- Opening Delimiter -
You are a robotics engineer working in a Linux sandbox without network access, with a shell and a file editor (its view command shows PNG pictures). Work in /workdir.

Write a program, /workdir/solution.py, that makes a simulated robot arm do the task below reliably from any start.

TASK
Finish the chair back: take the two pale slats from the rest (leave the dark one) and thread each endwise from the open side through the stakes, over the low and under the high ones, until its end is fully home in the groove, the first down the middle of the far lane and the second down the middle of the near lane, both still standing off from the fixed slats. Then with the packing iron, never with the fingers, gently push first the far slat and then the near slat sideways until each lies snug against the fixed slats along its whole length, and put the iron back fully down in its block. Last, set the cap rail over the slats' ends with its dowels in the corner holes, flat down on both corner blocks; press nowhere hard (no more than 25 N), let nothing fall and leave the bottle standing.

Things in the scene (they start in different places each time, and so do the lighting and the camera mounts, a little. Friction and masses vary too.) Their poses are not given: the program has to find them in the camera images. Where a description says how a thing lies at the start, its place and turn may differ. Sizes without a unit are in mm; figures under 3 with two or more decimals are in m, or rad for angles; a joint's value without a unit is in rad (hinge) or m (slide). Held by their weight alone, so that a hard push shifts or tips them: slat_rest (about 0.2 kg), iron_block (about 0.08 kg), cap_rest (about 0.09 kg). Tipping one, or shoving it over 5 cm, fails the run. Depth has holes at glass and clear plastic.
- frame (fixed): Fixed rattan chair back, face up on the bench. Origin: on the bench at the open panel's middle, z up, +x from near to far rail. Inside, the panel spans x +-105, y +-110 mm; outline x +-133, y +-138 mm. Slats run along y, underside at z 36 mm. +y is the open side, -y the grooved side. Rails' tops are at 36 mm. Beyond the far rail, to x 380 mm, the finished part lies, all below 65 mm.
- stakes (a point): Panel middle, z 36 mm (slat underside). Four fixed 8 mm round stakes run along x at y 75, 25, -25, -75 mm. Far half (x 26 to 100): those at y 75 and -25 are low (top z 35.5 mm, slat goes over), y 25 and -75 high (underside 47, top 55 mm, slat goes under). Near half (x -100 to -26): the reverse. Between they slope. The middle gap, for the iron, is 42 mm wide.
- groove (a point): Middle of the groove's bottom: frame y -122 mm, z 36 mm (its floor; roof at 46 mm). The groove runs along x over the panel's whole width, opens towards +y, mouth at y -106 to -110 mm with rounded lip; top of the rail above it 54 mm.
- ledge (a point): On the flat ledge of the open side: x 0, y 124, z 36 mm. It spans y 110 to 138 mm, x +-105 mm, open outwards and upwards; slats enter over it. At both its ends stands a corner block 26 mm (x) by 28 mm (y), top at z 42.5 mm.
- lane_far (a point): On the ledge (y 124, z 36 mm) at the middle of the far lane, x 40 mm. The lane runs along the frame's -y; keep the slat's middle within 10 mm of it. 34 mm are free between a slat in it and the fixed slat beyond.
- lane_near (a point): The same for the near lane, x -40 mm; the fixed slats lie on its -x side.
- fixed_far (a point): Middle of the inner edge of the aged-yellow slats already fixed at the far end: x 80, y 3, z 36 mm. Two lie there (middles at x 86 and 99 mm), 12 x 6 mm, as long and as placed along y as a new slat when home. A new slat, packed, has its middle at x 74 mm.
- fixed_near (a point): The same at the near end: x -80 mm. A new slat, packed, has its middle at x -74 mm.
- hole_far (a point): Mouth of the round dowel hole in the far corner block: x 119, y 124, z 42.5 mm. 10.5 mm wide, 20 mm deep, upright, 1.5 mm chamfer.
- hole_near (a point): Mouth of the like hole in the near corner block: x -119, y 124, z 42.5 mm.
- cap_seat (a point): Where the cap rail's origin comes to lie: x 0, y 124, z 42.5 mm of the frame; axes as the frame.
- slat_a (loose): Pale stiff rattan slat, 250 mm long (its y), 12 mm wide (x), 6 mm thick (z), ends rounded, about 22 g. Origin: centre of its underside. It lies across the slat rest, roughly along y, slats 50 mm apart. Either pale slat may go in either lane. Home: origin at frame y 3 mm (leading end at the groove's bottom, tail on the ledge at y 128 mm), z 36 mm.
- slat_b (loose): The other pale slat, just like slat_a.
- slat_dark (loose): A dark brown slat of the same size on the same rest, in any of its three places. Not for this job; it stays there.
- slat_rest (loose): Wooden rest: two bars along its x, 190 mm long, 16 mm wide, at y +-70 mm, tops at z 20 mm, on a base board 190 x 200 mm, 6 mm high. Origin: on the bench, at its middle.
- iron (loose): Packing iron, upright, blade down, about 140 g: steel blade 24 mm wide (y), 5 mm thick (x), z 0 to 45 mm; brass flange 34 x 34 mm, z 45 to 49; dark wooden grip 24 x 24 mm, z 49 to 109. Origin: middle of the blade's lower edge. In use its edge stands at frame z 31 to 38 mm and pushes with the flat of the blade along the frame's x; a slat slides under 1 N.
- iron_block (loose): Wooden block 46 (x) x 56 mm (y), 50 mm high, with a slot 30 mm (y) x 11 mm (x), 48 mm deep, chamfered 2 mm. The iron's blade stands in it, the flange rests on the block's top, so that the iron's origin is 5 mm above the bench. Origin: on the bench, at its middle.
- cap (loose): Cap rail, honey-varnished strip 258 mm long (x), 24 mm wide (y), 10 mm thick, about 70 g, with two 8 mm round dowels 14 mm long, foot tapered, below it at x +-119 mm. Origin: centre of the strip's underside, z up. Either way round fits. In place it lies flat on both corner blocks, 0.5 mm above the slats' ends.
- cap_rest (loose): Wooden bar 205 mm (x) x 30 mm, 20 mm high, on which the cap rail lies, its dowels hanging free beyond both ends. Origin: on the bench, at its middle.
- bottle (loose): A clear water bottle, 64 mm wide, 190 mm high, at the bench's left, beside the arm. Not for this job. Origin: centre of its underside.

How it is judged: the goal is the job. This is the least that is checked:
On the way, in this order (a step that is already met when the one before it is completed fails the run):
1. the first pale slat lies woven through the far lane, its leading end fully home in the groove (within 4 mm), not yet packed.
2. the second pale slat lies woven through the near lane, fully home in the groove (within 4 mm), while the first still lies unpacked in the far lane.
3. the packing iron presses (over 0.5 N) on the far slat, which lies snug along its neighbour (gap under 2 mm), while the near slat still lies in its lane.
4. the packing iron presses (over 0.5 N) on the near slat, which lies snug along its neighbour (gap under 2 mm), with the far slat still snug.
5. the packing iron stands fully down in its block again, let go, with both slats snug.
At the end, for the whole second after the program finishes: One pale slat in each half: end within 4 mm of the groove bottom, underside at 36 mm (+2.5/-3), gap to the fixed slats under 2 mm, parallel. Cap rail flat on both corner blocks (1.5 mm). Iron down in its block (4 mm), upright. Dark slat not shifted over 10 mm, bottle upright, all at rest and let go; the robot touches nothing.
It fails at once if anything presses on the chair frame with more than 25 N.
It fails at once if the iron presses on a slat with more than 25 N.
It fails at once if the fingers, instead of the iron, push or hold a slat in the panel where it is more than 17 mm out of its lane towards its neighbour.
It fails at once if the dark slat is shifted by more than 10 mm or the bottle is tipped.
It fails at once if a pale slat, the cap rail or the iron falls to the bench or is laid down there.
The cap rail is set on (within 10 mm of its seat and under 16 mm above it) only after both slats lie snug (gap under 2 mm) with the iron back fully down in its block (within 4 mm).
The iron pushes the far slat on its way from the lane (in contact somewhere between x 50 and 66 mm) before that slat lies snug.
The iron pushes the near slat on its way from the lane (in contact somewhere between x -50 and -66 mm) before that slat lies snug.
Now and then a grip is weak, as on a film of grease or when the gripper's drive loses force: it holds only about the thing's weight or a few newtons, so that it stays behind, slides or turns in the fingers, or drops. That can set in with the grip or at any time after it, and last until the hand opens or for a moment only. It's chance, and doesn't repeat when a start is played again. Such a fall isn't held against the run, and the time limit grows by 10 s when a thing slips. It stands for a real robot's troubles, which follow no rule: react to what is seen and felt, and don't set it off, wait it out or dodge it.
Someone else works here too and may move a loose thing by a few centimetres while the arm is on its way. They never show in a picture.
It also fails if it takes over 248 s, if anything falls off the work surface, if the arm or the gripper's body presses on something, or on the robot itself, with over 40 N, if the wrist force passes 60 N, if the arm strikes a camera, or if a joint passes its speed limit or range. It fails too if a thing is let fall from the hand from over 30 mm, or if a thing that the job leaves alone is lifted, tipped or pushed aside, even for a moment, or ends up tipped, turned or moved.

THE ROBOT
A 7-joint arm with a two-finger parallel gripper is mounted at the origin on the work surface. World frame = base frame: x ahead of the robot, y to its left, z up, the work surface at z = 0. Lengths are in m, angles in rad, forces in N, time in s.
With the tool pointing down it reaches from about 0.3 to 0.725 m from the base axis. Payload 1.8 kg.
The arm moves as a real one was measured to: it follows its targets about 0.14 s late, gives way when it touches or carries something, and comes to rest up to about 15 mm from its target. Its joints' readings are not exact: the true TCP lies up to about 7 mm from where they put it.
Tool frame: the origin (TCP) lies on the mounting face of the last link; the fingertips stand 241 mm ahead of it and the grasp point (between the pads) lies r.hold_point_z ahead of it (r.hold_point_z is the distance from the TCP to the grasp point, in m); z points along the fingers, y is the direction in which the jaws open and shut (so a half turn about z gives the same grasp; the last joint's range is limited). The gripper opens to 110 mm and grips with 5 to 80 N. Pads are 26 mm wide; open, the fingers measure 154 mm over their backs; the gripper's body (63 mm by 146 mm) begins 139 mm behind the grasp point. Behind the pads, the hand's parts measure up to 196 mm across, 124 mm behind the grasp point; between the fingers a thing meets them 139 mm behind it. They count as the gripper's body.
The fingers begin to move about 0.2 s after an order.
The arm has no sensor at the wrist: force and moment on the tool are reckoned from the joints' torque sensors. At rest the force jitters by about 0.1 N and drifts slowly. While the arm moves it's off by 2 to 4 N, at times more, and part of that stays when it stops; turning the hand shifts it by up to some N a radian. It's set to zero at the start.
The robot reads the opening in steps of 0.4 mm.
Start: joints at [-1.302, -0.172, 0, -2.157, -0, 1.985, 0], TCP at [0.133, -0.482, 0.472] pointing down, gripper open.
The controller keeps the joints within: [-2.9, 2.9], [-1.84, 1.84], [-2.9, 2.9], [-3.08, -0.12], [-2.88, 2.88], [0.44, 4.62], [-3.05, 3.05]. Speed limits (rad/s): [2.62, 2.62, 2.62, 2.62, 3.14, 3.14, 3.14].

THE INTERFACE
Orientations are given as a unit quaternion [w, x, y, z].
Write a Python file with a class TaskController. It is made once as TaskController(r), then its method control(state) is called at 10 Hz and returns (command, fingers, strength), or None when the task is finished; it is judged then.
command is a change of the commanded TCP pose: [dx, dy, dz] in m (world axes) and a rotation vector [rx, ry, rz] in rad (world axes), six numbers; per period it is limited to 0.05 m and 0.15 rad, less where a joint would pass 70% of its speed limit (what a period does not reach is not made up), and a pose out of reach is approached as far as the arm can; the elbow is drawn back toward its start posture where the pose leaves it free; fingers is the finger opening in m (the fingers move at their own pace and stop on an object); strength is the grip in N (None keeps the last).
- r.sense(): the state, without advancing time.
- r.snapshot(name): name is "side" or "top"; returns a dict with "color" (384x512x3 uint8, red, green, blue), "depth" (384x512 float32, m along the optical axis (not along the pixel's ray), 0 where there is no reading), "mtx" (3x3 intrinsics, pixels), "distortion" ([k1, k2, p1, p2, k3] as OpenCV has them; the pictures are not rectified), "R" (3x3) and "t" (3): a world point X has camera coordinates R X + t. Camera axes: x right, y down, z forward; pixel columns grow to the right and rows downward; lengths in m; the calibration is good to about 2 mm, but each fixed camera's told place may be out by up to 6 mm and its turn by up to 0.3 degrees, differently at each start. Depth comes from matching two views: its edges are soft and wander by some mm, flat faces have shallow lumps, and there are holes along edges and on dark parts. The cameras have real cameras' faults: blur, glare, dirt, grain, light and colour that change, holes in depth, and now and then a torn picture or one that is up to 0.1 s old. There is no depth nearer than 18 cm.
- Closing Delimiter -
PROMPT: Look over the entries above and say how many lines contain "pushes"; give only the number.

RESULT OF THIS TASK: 3